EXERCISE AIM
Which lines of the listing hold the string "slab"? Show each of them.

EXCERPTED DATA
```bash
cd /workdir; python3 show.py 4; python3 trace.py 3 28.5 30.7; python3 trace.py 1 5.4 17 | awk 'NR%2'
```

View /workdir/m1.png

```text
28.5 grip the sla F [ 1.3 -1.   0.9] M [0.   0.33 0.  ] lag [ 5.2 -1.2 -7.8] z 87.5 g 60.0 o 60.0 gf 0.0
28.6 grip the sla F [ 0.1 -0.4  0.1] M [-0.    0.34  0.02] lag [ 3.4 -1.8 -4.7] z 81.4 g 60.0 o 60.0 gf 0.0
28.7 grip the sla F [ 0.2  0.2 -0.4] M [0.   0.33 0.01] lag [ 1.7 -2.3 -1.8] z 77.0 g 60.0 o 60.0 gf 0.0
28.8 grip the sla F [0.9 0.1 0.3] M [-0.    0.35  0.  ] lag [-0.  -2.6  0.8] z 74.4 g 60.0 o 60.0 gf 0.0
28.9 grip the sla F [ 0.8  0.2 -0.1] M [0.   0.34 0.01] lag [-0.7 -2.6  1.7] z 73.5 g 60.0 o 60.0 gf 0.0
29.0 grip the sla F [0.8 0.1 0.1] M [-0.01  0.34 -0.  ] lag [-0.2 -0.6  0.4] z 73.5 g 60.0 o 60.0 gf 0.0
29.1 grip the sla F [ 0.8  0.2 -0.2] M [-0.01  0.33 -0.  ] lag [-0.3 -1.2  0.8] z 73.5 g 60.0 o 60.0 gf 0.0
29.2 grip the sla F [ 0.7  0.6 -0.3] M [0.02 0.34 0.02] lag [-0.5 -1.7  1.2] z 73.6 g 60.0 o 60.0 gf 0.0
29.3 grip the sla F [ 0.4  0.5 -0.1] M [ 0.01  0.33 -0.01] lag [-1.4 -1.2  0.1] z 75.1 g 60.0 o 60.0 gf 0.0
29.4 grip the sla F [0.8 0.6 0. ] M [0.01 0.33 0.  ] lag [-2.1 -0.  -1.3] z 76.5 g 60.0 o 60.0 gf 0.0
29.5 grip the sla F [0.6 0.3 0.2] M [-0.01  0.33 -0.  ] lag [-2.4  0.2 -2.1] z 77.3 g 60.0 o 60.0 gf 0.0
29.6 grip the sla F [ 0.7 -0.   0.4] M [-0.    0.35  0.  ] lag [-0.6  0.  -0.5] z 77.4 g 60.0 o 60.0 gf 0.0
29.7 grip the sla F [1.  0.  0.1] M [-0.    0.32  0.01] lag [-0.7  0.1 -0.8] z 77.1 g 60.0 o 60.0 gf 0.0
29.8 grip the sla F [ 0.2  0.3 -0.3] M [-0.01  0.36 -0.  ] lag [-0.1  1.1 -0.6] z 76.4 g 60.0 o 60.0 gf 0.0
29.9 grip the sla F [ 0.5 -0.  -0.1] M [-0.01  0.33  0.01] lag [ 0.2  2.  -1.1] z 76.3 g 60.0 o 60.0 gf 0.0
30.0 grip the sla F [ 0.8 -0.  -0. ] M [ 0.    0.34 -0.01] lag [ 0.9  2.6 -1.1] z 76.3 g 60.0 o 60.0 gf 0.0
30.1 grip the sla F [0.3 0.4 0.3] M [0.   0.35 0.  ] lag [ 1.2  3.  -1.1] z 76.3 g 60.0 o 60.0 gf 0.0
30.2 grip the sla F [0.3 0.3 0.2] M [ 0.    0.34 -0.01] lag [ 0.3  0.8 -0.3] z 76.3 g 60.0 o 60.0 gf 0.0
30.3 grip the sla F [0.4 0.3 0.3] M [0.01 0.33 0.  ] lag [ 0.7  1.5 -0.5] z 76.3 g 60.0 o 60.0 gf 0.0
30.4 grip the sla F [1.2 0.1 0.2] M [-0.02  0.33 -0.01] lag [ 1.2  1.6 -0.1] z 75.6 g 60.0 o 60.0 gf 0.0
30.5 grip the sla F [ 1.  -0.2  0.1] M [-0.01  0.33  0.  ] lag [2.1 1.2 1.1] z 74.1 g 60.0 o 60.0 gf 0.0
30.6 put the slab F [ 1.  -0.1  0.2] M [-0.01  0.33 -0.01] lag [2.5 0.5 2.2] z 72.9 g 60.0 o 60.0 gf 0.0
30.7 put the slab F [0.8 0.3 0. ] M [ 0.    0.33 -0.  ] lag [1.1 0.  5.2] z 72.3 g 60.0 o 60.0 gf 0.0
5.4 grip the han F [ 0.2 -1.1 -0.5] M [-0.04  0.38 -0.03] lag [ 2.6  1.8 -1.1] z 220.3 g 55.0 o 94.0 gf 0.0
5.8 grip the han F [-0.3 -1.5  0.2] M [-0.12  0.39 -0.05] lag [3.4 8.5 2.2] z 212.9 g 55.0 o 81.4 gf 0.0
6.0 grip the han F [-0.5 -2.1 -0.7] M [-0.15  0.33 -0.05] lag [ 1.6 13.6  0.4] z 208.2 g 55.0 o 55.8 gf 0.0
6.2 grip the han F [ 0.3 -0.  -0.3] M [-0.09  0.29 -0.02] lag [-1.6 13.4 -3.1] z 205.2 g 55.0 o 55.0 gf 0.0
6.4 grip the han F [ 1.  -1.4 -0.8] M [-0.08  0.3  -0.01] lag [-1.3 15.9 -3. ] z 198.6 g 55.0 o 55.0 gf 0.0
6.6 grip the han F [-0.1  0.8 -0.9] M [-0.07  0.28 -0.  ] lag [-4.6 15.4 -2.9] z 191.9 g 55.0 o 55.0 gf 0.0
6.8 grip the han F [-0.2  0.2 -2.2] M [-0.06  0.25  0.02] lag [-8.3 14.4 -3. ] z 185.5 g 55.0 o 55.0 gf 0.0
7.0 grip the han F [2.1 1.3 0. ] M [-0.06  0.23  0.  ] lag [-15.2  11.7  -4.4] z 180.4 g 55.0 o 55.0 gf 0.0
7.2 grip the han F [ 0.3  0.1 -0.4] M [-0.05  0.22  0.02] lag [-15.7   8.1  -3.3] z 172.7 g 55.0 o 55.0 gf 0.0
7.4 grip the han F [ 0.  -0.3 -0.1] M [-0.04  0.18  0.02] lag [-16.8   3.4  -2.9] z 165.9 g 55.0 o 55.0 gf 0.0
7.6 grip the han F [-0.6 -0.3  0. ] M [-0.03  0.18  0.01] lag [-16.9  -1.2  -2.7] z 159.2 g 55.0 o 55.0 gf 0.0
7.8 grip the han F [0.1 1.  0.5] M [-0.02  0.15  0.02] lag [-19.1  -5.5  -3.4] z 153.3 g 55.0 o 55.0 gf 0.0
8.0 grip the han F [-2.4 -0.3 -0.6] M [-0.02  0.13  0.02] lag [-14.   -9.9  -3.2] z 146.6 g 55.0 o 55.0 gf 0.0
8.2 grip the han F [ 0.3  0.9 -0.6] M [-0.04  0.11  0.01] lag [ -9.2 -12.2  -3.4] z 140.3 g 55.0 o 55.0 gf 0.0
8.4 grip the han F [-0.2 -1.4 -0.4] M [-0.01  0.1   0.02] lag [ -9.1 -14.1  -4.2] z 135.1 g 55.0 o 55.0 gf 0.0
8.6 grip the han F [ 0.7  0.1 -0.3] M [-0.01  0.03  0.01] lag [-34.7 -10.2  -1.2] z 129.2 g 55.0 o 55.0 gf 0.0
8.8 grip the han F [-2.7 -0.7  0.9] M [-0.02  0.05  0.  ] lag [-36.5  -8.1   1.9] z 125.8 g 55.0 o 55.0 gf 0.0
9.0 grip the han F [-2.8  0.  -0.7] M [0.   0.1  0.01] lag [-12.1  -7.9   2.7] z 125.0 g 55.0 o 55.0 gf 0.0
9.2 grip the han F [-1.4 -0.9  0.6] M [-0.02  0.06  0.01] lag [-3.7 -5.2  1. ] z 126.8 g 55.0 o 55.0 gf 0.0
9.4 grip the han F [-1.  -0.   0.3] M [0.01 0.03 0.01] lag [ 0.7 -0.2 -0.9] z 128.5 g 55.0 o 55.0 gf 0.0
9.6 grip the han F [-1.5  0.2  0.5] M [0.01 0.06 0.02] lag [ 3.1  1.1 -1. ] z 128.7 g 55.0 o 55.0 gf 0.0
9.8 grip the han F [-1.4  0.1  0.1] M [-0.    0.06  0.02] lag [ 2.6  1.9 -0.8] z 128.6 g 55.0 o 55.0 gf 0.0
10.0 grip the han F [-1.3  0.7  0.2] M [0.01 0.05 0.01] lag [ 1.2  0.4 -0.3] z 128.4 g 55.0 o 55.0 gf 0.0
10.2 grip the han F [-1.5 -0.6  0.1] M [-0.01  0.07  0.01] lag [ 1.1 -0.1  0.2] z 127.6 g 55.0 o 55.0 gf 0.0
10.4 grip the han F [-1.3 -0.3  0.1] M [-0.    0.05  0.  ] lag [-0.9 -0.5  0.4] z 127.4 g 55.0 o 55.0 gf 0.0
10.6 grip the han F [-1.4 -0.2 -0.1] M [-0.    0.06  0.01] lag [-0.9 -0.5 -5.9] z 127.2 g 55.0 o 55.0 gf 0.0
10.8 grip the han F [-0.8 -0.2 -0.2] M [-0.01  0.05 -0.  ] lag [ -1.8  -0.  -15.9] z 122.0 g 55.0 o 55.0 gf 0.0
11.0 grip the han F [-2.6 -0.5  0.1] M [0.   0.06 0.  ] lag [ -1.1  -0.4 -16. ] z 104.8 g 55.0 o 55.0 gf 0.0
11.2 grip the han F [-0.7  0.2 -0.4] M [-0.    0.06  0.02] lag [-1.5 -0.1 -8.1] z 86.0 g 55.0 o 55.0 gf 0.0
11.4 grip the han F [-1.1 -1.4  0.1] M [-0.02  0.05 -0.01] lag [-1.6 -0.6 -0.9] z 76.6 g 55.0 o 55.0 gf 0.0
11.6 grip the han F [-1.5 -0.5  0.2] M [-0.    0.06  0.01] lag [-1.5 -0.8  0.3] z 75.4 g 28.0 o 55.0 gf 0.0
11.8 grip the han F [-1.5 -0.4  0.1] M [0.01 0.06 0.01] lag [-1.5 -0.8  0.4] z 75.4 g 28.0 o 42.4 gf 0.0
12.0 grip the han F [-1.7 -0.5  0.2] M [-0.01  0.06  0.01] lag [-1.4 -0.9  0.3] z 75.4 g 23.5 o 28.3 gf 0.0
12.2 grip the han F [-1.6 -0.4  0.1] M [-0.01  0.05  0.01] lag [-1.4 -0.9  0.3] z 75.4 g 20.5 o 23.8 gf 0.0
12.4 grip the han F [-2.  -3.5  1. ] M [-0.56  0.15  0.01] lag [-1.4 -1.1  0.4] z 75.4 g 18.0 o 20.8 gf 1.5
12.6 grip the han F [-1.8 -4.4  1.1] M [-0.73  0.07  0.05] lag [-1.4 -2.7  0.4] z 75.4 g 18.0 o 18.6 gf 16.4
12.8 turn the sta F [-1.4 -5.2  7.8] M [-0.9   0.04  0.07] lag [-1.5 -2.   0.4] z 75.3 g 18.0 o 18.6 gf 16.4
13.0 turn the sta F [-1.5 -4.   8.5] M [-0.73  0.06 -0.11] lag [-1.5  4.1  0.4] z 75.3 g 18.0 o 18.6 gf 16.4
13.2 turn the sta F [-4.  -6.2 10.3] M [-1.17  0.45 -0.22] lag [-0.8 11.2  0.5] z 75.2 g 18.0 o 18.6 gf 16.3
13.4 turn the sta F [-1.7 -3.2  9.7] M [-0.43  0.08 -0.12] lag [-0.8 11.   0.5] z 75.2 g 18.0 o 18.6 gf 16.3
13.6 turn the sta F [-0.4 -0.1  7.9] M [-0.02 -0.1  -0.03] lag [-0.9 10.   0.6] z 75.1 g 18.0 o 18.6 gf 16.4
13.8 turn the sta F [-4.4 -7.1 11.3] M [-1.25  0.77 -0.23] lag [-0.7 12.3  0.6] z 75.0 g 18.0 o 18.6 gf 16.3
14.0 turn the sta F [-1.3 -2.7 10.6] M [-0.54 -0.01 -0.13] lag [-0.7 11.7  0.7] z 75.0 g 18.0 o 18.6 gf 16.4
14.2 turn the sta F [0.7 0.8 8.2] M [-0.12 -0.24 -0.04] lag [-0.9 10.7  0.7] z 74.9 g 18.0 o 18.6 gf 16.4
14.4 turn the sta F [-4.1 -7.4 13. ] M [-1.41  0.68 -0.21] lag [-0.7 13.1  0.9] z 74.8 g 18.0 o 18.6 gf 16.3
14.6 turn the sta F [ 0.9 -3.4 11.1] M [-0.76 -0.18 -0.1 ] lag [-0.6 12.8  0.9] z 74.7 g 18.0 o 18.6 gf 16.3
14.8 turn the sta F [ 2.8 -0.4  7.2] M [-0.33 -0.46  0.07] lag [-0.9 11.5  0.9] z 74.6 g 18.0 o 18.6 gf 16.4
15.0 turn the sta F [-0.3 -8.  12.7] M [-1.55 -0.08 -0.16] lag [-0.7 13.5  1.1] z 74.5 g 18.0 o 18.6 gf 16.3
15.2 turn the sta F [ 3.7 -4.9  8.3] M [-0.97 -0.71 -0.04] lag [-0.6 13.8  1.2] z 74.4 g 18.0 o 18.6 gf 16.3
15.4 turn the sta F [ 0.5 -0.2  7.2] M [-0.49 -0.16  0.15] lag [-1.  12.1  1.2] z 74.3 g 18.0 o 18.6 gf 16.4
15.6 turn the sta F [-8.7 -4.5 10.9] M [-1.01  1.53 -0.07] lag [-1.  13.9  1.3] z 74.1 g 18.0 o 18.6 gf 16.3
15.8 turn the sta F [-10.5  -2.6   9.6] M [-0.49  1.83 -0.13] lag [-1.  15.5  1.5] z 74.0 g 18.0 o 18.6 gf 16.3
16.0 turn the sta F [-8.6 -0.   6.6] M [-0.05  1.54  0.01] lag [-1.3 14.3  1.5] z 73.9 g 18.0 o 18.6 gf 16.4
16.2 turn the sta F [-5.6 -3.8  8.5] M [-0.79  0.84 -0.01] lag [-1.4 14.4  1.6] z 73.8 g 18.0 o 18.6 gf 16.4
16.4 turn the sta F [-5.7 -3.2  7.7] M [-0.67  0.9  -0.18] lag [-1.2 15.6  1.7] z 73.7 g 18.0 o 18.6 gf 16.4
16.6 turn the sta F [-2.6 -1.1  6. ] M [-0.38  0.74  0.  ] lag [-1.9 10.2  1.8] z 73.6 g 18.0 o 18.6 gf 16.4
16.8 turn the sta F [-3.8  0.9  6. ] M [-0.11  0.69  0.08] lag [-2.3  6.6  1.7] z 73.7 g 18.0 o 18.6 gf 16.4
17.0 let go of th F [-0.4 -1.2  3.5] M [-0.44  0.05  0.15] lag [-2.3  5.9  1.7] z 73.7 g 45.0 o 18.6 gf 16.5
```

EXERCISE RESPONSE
30.6 put the slab F [ 1.  -0.1  0.2] M [-0.01  0.33 -0.01] lag [2.5 0.5 2.2] z 72.9 g 60.0 o 60.0 gf 0.0
30.7 put the slab F [0.8 0.3 0. ] M [ 0.    0.33 -0.  ] lag [1.1 0.  5.2] z 72.3 g 60.0 o 60.0 gf 0.0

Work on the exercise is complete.